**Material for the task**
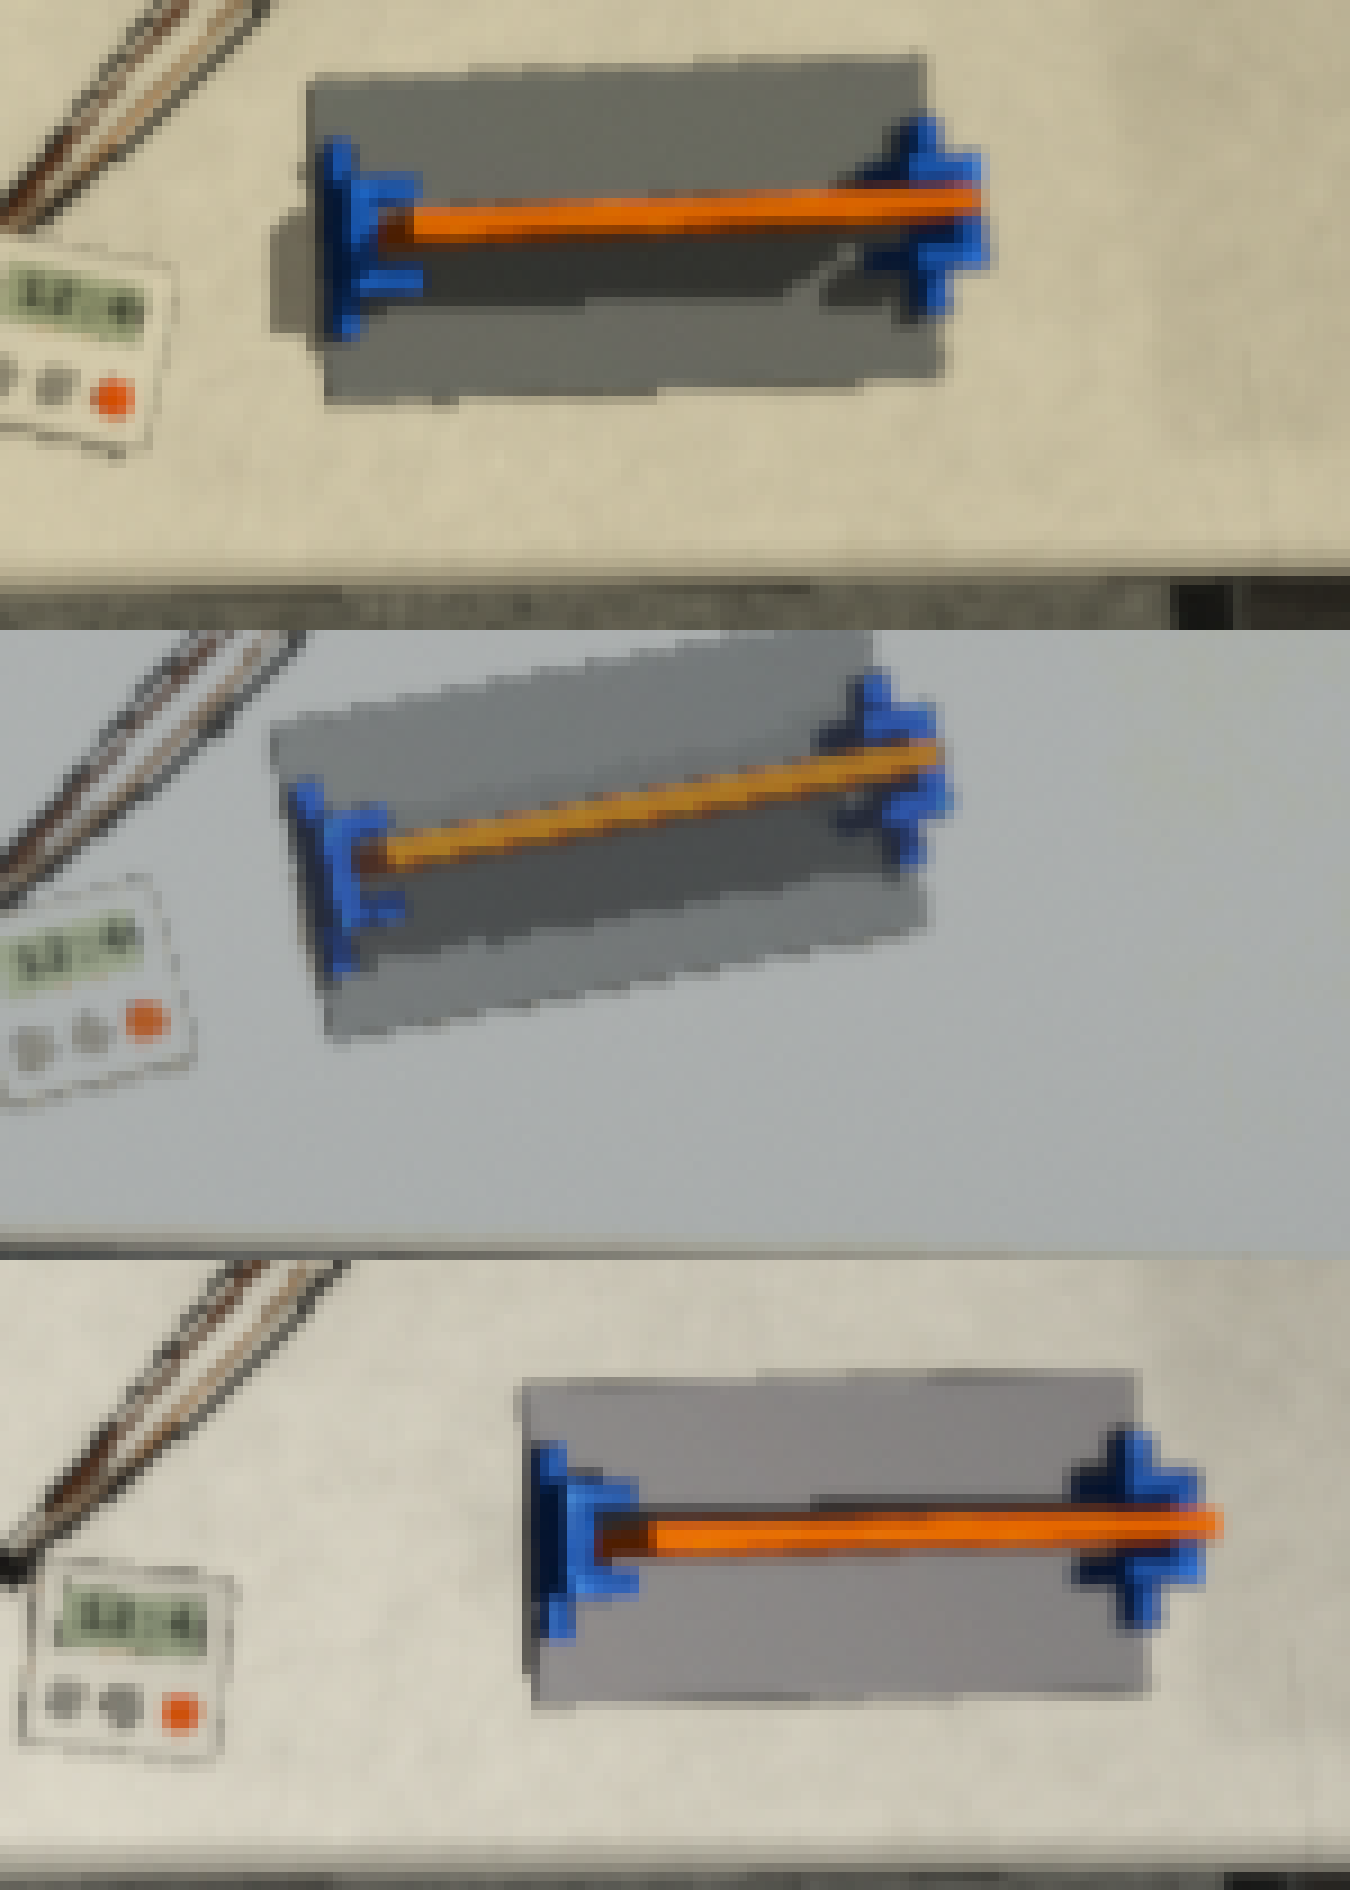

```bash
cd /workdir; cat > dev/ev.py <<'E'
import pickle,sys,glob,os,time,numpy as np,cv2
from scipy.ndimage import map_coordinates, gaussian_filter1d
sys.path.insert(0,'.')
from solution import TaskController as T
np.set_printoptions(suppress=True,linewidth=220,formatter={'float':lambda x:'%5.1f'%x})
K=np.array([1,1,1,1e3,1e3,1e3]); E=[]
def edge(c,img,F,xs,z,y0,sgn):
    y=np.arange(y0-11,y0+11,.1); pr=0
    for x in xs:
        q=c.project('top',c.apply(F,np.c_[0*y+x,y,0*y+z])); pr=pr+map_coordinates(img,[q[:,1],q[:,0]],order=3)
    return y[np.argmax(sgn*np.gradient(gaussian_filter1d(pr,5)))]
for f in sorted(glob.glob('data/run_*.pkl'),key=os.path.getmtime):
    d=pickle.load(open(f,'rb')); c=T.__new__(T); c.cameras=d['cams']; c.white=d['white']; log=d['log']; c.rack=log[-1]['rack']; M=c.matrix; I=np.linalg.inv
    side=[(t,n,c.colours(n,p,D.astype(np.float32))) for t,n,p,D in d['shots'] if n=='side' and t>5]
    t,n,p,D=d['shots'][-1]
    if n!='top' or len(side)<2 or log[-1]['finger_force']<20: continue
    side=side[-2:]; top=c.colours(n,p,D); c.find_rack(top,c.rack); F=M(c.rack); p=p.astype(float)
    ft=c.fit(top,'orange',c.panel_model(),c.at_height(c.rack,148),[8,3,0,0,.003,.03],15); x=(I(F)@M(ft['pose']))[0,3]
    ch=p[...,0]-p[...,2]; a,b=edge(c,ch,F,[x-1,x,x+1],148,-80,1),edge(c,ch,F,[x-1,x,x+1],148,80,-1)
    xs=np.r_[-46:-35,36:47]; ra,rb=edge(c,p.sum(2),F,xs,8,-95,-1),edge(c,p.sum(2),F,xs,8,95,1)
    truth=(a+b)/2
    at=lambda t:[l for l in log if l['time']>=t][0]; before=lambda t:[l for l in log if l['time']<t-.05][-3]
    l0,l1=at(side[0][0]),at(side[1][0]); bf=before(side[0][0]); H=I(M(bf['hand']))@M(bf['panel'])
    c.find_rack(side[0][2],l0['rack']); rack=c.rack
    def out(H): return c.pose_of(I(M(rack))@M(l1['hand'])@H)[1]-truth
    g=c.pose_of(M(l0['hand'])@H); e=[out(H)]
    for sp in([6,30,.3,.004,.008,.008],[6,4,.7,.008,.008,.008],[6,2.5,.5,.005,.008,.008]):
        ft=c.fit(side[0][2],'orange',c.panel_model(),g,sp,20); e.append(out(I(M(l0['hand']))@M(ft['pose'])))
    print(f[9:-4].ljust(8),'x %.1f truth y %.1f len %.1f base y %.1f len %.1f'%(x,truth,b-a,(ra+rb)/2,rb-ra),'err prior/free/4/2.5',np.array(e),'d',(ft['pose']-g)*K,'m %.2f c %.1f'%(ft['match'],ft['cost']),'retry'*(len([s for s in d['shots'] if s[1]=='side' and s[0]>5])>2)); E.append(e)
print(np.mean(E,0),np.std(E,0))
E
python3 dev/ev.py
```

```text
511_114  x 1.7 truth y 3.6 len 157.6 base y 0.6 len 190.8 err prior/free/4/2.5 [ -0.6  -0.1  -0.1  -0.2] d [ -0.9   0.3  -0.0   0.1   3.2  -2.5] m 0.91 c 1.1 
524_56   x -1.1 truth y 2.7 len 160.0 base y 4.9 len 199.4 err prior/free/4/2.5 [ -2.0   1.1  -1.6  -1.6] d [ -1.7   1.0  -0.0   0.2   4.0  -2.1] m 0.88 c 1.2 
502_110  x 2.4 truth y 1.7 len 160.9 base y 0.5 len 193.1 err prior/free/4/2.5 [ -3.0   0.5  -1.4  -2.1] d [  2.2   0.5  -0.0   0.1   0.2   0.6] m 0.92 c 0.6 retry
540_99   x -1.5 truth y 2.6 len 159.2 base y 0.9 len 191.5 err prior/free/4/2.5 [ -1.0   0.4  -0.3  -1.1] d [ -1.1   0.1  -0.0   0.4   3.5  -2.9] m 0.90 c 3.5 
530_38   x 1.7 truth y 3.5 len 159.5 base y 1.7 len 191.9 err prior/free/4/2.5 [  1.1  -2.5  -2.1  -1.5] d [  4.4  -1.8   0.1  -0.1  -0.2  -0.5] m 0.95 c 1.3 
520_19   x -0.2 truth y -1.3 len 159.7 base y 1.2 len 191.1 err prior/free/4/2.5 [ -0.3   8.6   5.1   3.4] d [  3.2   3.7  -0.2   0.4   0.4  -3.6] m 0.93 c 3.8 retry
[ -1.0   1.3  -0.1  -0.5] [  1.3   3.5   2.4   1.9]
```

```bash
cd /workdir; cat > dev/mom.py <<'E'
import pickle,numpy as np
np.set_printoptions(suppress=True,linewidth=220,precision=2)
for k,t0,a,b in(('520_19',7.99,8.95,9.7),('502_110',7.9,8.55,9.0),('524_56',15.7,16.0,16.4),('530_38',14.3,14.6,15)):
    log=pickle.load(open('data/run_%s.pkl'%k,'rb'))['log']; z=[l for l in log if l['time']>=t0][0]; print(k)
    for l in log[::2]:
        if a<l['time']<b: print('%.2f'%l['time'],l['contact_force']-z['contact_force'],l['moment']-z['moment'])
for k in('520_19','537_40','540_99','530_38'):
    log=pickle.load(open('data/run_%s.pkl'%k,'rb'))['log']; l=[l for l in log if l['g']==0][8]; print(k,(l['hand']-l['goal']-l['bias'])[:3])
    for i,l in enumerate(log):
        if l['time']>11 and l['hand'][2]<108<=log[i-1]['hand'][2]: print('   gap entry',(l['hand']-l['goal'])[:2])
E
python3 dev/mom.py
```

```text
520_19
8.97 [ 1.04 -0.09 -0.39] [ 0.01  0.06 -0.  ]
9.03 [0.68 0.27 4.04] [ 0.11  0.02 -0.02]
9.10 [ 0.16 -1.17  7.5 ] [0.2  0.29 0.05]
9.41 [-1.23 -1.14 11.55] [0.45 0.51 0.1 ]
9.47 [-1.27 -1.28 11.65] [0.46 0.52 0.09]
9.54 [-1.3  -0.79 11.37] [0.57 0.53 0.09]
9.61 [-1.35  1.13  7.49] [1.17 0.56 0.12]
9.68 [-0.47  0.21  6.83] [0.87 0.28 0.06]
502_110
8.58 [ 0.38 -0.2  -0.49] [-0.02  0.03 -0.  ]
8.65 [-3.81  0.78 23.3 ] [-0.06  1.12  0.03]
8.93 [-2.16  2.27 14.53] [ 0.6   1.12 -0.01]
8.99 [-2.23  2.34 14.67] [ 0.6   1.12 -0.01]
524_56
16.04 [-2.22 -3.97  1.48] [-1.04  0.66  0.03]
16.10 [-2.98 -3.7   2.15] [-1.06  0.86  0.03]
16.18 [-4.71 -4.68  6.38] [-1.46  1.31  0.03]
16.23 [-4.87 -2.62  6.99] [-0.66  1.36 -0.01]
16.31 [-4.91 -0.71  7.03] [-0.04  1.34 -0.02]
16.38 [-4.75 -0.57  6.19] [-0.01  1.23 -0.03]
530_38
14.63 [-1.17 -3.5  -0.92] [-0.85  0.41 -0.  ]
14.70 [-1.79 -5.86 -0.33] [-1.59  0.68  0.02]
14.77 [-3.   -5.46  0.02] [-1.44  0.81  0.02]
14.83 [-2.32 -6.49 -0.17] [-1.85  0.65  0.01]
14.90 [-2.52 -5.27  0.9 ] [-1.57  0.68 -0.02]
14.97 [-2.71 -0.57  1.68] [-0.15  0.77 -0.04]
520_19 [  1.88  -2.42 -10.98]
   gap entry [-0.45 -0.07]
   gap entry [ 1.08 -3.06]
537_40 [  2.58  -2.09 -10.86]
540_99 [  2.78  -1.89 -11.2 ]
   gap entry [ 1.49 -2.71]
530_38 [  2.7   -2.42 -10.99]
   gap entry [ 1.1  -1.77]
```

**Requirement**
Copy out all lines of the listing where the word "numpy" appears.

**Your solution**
import pickle,sys,glob,os,time,numpy as np,cv2
import pickle,numpy as np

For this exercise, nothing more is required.